Patients
Patients were recruited from the clinical centers of the First Affiliated Hospital of Kunming Medical University (Kunming, Yunnan Province, China) between October 2018 and January 2022. This study adhered to the tenets of the Declaration of Helsinki. The retrospective study protocol was approved by the Ethics Review Committee of the First Affiliated Hospital of Kunming Medical University. Because of the retrospective nature of the study, the requirement for informed consent was waived by the Ethics Review Committee.
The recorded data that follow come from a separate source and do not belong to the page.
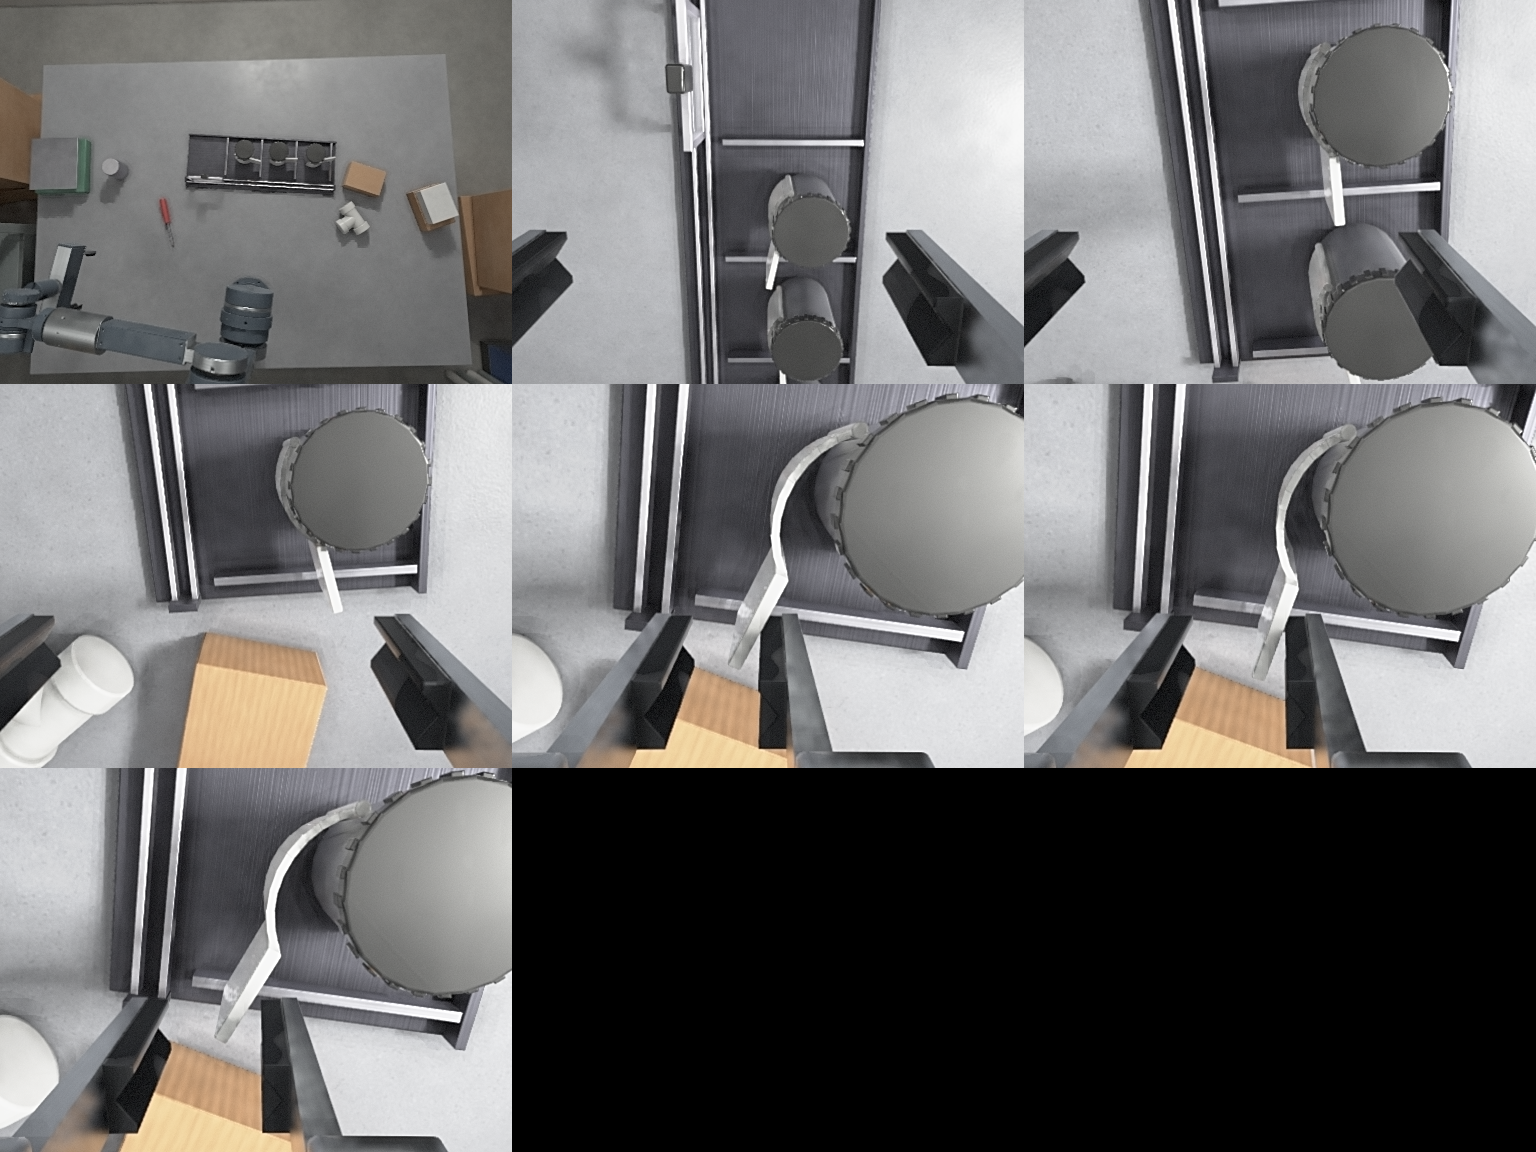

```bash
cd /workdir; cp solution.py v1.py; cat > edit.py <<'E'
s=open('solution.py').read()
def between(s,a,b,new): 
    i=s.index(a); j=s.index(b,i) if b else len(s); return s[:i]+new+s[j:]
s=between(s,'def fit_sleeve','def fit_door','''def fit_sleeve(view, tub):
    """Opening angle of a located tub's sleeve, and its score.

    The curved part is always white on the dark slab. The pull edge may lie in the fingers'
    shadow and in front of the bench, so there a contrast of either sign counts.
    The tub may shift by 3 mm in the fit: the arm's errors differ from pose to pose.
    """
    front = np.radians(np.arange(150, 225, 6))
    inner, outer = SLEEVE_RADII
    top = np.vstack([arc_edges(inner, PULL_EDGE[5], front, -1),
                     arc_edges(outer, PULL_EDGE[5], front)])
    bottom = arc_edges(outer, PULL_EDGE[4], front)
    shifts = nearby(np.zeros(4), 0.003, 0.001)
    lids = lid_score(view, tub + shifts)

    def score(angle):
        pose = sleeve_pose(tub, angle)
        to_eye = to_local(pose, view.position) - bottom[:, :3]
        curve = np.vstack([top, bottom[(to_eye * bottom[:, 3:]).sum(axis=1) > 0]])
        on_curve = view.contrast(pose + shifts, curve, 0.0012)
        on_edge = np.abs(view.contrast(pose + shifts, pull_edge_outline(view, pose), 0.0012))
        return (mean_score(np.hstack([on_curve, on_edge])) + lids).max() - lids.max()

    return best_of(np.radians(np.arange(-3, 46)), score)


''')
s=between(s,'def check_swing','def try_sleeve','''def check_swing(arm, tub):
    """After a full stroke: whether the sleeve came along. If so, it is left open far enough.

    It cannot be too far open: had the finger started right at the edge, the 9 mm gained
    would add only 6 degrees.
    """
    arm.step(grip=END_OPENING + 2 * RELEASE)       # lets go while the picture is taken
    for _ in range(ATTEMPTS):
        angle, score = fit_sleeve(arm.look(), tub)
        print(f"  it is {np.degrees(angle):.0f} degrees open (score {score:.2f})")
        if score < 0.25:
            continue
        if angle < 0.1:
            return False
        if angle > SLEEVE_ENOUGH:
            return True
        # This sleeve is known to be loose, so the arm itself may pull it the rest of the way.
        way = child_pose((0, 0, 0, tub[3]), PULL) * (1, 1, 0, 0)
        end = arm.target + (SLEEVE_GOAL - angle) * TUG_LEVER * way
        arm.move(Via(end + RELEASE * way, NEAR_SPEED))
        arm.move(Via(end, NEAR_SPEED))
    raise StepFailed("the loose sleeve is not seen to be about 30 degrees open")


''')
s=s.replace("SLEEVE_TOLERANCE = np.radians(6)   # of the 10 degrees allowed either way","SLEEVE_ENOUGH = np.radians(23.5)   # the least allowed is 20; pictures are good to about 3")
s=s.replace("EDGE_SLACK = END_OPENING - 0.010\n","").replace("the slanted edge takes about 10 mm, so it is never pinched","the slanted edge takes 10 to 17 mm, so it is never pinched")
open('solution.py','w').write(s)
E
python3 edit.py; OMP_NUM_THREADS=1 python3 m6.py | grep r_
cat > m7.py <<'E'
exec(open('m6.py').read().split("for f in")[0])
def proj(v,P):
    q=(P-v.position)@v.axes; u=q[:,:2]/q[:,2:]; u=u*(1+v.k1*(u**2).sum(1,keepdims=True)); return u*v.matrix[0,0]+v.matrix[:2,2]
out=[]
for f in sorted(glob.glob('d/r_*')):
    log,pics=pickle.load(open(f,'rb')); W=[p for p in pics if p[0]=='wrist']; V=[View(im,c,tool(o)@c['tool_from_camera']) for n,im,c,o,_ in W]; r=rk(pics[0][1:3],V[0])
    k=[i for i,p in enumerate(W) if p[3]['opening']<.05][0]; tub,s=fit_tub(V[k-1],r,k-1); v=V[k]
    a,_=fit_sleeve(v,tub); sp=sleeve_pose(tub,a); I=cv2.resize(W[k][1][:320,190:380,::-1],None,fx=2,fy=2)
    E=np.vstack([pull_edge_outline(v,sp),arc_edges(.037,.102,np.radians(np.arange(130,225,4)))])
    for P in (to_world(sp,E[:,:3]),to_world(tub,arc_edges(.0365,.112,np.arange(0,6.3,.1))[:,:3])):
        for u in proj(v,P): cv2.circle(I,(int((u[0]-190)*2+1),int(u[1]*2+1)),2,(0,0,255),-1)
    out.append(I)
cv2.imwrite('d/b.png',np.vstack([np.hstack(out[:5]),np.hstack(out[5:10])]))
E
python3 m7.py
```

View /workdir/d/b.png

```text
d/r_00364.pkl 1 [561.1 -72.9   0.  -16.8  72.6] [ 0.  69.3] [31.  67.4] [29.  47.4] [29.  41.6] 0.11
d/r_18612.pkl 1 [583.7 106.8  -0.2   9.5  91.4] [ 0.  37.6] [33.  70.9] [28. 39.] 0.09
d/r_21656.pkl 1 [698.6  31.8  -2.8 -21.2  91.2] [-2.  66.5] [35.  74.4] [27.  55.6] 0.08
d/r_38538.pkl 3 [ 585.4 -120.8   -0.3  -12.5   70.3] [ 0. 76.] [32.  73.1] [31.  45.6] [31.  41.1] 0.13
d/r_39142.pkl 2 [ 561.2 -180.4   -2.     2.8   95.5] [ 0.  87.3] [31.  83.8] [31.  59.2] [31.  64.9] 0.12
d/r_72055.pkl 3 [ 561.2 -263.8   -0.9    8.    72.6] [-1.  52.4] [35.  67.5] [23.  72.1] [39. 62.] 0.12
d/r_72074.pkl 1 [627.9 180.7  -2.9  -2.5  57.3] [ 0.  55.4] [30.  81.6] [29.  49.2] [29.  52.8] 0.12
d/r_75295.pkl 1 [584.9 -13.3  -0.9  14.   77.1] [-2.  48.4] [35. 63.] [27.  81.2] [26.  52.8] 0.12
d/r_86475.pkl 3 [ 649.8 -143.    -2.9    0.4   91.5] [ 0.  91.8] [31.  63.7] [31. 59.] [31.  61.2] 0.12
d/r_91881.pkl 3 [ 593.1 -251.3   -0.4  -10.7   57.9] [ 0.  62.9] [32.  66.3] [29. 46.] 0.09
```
The study recruited adults (age ≥18 years) with type 1 or 2 diabetes, moderate to severe NPDR (Early Treatment Diabetic Retinopathy Study severity level, 43–53) [15], and with or without DME, as determined by the investigator. In these patients, the glucose level was managed at stable levels, which means that the glycosylated hemoglobin level was<10% throughout the follow-up period. Patients underwent a complete monthly ophthalmic examination for 1 year. This included a best-correct visual acuity (BCVA) assessment; slit-lamp biomicroscopy; intraocular pressure (IOP) measurement; optical coherence tomography (OCT) imaging using the 6 × 6 mm Retina Angio procedure (RTVue XRAvanti, Optovue, Inc., Fremont, CA, USA) to automatically analyze the central macular thickness (CMT) by macular linear scanning; and ultrawide-field fundus photography using Optomap Panoramic Daytona device (Daytona, Optos, UK). The DRSS levels were defined as follows: DR absent, level 10; minimal DR (microaneurysms only), level 20; mild NPDR, level 35; moderate NPDR, level 43; moderately severe NPDR, level 47; severe NPDR, level 53; mild PDR, level 61; moderate PDR, level 65; and high-risk PDR, level 71/75. The DRSS scores were evaluated by the same specialist (L.Y.). Automatic threshold functions and manual adjustments on the Image J software (Rasband, W.S., ImageJ, U. S. National Institutes of Health, Bethesda, Maryland, USA) were used to generate binary segmentation images. The hard exudation (HE) lesion area within the macular vascular arch in fundus images taken before and during follow-up was measured semi-automatically. The above data were recorded before treatment and at 1, 2, 3, 6, 9, 12, 18 and 24 months after initial treatment.
Patients were excluded if they had a history of vitreoretinal surgery or panretinal photocoagulation or if they previously had vitreoretinal traction, vitreous hemorrhage, uveitis, uncontrolled glaucoma, macular fibrovascular proliferation, or significant media opacities. Patients with other retinal pathological features, such as high myopia, age-related macular degeneration, or other systemic diseases, such as untreated or uncontrolled hypertension, were also excluded. Safety was evaluated during the study by recording the occurrence of severe diseases (e.g., endophthalmitis, vitreous hemorrhage, or cerebrovascular disease).
Treatment
All included patients were treated by intravitreal injection of conbercept in a 3+pro re nata (PRN) [16-18] regimen under aseptic conditions: They received one intravitreal injection per month for 3 months and then continued or stopped treatment based on their clinical progression. PRN criteria: (1) Patients with DME: Conbercept was initiated for DME if CMT increased by 10% or more from baseline with a 5- to 9-letter decrease at two consecutive visits with vision loss presumably due to DME; (2) Patients without DME: exacerbation ≥ 1 DRSS level, the conbercept drugs should be considered for re-injection. Rescue therapy: If retinal non-perfusion areas were noted, treatment with focal retinal laser photocoagulation was implemented. Furthermore, 25G vitrectomy combined with PRP and IVC was implemented if PDR occurred at any follow-up time point, as indicated by the development of vitreous hemorrhage, traction retinal detachment, or other serious complications. The primary outcome measures were changes in DRSS levels. Changes in BCVA, CMT, and HE were also monitored.
Statistical analysis
SPSS Statistics for Windows version 27.0 (IBM Corp., Armonk, NY, USA) and GraphPad Prism software version 9.0 (GraphPad Software,Inc., SanDiego, California, USA) were used for data analyses. The distributions of measurement data are expressed as mean ± standard deviation. The paired-sample t-test was performed to compare changes in BCVA and CMT during the follow-up period. The Wilcoxon signed-rank test was performed to compare ranked data. A P value ≤ 0.05 was considered statistically significant.